A NASM version of GCC: putchar(char) in inline assembly:

; x86-64 System V calling convention: input = byte in DIL
; clobbers: RDI, RSI, RDX,  RCX, R11 (last 2 by syscall itself)
; returns:  RAX = write return value: 1 for success, -1..-4095 for error
writechar:
    mov    byte [rsp-4], dil      ; store the char from RDI into the red zone (below RSP)

    mov     eax, 1                ; __NR_write syscall number from unistd_64.h
    mov     edi, 1                ; EDI = fd=1 = stdout
    lea     rsi, [rsp-4]          ; RSI = buf
    mov     edx, edi              ; RDX = len = 1  happens to be the same as fd and call #
    syscall                    ; rax = write(1, buf, 1)
    ret

If you do pass an invalid pointer in RSI, such as '2' (integer 50), the system call will return -EFAULT (-14) in RAX. (The kernel returns error codes on bad pointers to system calls, instead of delivering a SIGSEGV like it would if you deref in user-space).

See also What are the return values of system calls in Assembly?

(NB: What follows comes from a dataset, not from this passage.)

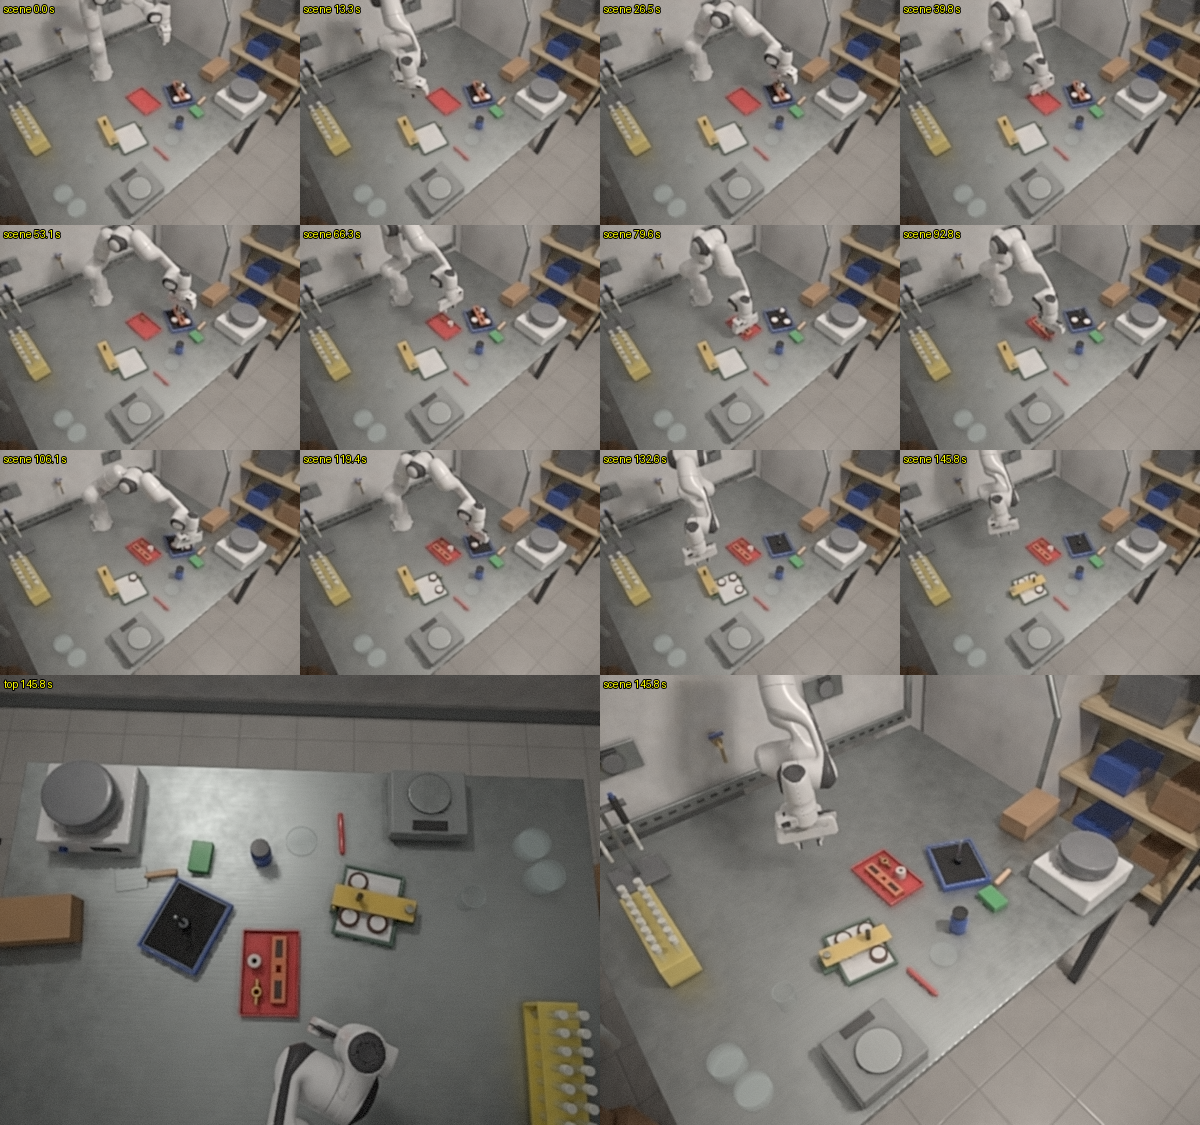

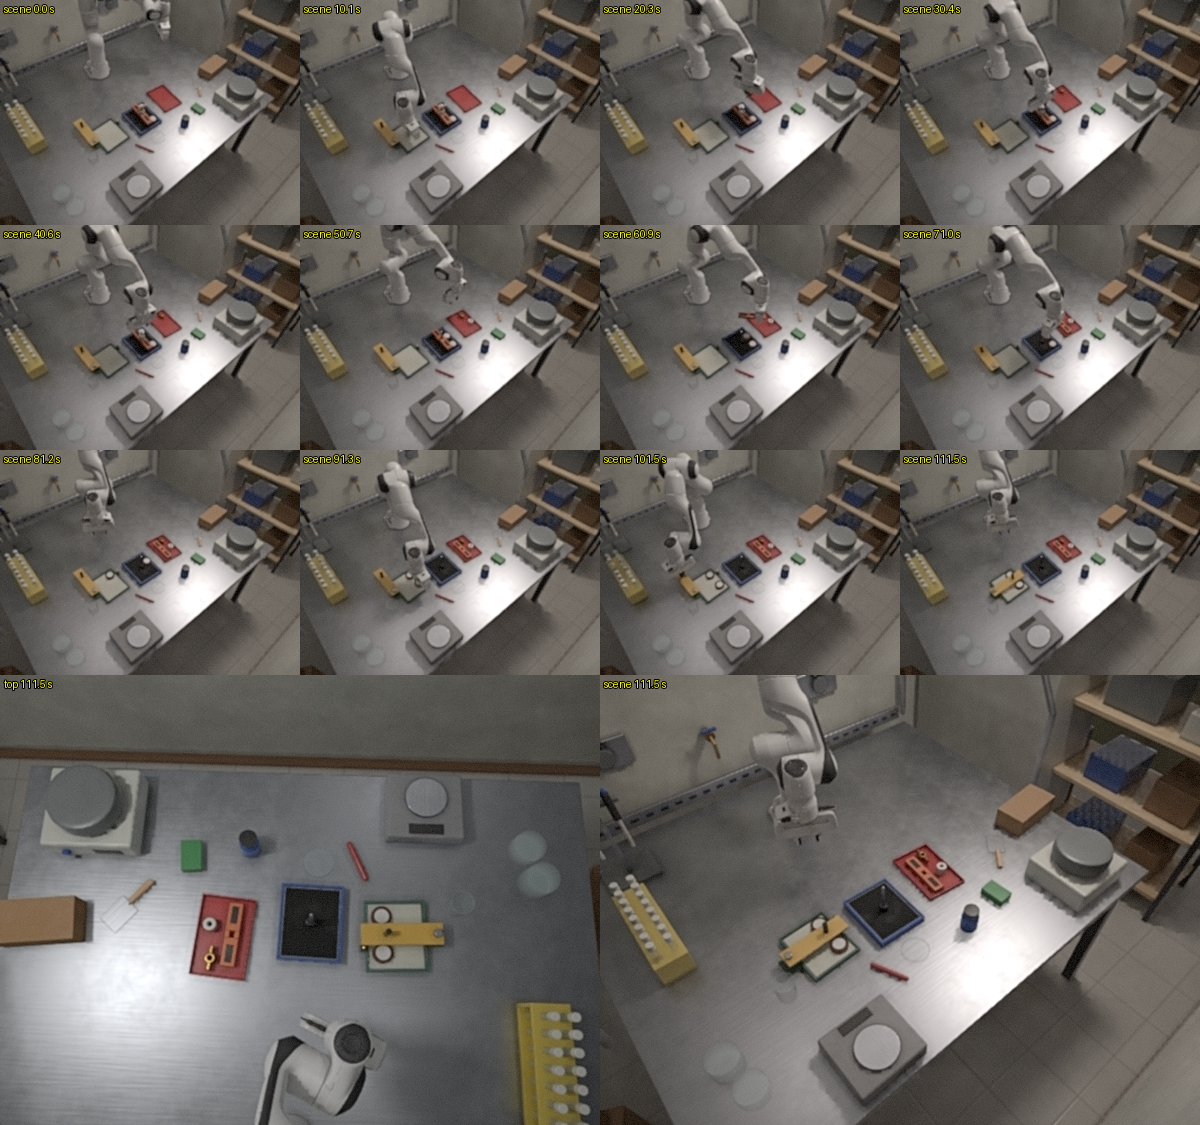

Instead of writing code to check return values, in toy programs / experiments you should just run them under strace ./a.out. If you're writing your own _start without libc there won't be any other system calls during startup that you don't make yourself, so it's very easy to read the output, otherwise there are a bunch of startup system calls made by libc before your code. How should strace be used?